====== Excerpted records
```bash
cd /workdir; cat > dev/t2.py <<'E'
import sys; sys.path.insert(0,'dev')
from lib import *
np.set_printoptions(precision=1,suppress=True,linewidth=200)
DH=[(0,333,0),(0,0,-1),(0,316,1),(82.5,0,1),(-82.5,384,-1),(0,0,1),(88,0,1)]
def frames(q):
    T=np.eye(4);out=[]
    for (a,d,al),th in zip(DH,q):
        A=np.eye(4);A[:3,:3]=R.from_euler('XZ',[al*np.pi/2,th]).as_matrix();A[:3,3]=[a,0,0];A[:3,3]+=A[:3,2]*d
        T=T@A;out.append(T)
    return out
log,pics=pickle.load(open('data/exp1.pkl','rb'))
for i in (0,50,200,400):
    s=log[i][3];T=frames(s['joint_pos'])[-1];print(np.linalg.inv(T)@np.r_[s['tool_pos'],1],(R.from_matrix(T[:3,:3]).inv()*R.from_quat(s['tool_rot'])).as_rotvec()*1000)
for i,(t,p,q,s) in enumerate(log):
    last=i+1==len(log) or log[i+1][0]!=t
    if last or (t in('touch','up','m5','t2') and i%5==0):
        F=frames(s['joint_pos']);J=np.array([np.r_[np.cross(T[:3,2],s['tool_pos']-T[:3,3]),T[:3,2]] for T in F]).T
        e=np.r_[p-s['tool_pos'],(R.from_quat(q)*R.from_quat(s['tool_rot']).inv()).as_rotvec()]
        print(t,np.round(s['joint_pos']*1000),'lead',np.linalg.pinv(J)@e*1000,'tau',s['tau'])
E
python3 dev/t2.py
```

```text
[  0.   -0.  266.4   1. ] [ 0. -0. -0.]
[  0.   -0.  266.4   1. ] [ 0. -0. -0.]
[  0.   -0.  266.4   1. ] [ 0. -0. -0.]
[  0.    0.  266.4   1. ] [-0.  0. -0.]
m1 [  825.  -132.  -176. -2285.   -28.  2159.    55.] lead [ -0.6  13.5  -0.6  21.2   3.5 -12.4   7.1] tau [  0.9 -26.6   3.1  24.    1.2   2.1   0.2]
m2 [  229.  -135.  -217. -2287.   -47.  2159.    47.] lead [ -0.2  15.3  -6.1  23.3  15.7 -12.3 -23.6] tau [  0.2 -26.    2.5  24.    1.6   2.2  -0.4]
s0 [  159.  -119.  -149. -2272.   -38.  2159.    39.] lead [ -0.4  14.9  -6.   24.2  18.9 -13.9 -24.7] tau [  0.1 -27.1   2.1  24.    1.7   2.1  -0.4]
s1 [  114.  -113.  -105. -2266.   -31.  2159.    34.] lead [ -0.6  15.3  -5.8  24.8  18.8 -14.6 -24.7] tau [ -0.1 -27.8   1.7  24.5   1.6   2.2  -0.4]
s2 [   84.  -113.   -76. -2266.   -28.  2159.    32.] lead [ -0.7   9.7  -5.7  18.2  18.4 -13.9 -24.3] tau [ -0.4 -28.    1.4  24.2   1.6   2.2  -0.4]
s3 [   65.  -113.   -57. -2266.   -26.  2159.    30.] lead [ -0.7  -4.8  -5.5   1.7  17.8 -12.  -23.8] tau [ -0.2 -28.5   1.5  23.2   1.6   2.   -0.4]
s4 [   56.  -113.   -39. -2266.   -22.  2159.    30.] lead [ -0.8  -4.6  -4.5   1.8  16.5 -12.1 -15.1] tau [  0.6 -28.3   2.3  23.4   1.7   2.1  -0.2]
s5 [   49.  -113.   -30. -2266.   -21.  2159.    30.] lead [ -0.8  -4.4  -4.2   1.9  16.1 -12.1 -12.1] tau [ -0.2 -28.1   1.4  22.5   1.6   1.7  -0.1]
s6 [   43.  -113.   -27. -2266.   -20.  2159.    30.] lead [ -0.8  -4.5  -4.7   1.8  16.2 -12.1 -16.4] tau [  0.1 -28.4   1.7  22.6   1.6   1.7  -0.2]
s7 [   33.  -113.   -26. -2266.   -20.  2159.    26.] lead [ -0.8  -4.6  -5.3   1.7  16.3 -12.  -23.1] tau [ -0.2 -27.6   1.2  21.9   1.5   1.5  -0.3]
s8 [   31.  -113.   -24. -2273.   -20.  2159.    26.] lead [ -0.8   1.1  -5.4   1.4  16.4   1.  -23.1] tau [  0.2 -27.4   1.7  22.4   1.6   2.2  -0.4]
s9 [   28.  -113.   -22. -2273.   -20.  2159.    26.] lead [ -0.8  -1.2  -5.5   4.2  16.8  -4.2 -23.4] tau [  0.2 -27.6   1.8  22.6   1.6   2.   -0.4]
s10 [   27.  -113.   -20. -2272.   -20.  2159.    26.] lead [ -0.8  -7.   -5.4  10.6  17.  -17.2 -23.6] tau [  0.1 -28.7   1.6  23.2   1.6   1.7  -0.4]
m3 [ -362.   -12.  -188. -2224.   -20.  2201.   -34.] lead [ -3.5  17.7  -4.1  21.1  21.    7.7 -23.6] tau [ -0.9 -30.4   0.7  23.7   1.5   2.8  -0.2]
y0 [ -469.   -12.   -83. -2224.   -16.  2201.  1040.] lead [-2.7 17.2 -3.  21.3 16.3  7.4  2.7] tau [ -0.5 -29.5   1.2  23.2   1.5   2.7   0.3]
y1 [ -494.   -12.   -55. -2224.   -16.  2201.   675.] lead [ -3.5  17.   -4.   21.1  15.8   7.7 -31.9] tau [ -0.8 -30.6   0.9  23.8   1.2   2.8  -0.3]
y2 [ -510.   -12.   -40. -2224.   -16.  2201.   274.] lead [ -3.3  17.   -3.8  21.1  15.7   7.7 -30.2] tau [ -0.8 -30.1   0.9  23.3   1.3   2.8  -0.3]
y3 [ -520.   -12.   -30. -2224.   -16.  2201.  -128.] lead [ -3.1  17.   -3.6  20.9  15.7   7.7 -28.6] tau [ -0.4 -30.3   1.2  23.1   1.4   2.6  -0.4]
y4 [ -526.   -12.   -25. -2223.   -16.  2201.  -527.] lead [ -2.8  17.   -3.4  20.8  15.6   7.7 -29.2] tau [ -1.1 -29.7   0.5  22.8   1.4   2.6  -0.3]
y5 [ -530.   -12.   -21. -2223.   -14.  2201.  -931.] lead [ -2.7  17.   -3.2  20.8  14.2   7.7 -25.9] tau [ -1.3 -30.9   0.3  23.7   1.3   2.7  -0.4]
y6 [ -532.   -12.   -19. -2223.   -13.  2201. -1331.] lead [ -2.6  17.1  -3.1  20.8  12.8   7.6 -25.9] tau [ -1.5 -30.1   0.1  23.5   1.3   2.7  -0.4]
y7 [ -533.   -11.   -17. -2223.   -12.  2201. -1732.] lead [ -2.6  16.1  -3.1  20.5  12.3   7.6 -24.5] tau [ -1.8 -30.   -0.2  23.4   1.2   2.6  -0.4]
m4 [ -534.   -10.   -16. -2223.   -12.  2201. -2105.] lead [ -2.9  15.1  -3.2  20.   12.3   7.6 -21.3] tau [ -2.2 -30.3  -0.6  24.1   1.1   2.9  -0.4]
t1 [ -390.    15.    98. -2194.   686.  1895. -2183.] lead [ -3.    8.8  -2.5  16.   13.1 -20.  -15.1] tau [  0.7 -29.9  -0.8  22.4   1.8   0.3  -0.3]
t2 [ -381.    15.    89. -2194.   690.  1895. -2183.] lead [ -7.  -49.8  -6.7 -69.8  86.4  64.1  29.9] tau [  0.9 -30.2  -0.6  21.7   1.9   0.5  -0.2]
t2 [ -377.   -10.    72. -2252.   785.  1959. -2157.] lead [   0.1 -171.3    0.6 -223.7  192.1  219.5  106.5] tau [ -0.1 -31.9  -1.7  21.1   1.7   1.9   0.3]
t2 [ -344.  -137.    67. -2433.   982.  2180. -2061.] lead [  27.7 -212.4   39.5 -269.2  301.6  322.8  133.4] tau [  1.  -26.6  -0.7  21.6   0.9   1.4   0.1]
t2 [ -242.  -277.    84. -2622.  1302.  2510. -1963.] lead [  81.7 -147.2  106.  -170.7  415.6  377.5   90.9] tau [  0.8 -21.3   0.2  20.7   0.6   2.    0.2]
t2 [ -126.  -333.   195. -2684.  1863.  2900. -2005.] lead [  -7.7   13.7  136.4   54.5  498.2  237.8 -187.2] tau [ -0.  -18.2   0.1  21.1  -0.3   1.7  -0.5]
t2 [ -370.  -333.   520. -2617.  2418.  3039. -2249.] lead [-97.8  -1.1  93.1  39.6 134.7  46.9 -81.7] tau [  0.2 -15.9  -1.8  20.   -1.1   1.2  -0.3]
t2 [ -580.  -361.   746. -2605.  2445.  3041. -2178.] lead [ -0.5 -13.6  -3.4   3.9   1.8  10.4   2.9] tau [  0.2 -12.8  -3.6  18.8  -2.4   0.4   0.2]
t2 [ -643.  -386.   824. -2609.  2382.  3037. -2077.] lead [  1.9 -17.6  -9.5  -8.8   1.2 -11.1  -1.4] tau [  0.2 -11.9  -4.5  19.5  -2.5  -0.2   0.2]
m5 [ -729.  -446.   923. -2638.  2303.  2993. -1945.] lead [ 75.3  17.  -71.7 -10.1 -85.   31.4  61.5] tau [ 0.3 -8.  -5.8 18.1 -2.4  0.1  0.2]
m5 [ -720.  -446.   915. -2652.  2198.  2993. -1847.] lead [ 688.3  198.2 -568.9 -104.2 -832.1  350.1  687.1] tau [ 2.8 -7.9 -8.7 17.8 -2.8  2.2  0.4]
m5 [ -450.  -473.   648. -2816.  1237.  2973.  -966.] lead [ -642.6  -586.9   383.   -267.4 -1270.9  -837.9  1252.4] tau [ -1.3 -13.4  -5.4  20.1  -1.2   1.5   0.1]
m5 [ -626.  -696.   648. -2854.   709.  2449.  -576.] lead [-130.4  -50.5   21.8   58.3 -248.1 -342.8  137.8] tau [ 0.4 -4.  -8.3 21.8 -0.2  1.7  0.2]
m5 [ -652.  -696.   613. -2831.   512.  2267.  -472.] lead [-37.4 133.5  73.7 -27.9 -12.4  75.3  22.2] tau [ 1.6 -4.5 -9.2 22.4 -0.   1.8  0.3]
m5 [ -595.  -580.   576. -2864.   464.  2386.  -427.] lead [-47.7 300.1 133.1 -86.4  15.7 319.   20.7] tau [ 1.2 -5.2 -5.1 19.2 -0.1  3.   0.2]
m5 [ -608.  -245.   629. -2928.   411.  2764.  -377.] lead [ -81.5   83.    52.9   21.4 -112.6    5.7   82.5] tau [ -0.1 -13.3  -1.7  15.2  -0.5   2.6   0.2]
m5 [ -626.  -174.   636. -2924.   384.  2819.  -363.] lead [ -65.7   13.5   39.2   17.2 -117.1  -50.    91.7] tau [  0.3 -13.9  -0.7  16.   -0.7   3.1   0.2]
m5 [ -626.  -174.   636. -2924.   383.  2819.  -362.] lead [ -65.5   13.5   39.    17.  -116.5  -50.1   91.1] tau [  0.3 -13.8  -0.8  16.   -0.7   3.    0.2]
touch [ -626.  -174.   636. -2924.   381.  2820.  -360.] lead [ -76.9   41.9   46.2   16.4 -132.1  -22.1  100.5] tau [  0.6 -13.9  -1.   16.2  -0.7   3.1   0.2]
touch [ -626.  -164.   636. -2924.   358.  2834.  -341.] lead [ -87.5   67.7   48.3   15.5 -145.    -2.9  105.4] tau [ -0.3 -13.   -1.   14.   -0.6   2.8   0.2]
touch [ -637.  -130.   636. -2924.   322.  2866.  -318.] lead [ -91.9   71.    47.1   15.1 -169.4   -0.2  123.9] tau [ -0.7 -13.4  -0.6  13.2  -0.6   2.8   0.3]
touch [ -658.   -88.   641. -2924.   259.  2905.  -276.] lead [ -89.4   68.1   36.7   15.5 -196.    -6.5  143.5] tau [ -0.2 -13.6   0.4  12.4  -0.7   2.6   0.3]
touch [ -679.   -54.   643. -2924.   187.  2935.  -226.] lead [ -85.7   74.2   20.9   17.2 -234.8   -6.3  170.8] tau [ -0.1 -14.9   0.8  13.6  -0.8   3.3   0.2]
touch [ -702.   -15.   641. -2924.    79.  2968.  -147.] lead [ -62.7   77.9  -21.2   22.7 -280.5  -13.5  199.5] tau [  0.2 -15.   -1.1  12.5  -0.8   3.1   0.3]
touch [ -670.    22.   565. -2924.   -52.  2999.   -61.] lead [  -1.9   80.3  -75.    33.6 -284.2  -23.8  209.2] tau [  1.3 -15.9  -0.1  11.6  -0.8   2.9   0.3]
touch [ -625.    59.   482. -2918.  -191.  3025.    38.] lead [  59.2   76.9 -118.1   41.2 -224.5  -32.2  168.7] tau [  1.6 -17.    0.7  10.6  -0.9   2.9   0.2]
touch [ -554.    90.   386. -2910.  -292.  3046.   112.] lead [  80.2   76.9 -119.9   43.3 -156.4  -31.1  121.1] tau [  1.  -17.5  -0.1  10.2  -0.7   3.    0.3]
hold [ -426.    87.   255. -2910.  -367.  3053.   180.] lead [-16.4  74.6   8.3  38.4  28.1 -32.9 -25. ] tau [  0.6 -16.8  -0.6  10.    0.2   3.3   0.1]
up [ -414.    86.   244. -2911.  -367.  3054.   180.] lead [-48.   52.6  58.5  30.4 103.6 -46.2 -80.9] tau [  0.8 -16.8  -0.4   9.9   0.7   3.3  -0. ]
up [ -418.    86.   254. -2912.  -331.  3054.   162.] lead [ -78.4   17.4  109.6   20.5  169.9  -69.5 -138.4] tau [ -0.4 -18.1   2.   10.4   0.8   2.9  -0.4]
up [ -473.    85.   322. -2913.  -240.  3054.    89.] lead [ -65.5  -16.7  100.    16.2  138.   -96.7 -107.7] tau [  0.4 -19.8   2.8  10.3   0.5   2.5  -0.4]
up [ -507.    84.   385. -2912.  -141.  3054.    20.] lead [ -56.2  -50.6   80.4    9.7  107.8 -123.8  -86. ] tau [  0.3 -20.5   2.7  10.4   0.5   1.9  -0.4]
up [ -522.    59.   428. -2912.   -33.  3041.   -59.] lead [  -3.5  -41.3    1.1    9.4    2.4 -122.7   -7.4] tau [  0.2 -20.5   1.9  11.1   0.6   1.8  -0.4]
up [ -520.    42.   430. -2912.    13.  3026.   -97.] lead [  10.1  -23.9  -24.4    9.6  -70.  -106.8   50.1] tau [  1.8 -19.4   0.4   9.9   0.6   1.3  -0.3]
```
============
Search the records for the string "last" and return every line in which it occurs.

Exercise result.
    last=i+1==len(log) or log[i+1][0]!=t
    if last or (t in('touch','up','m5','t2') and i%5==0):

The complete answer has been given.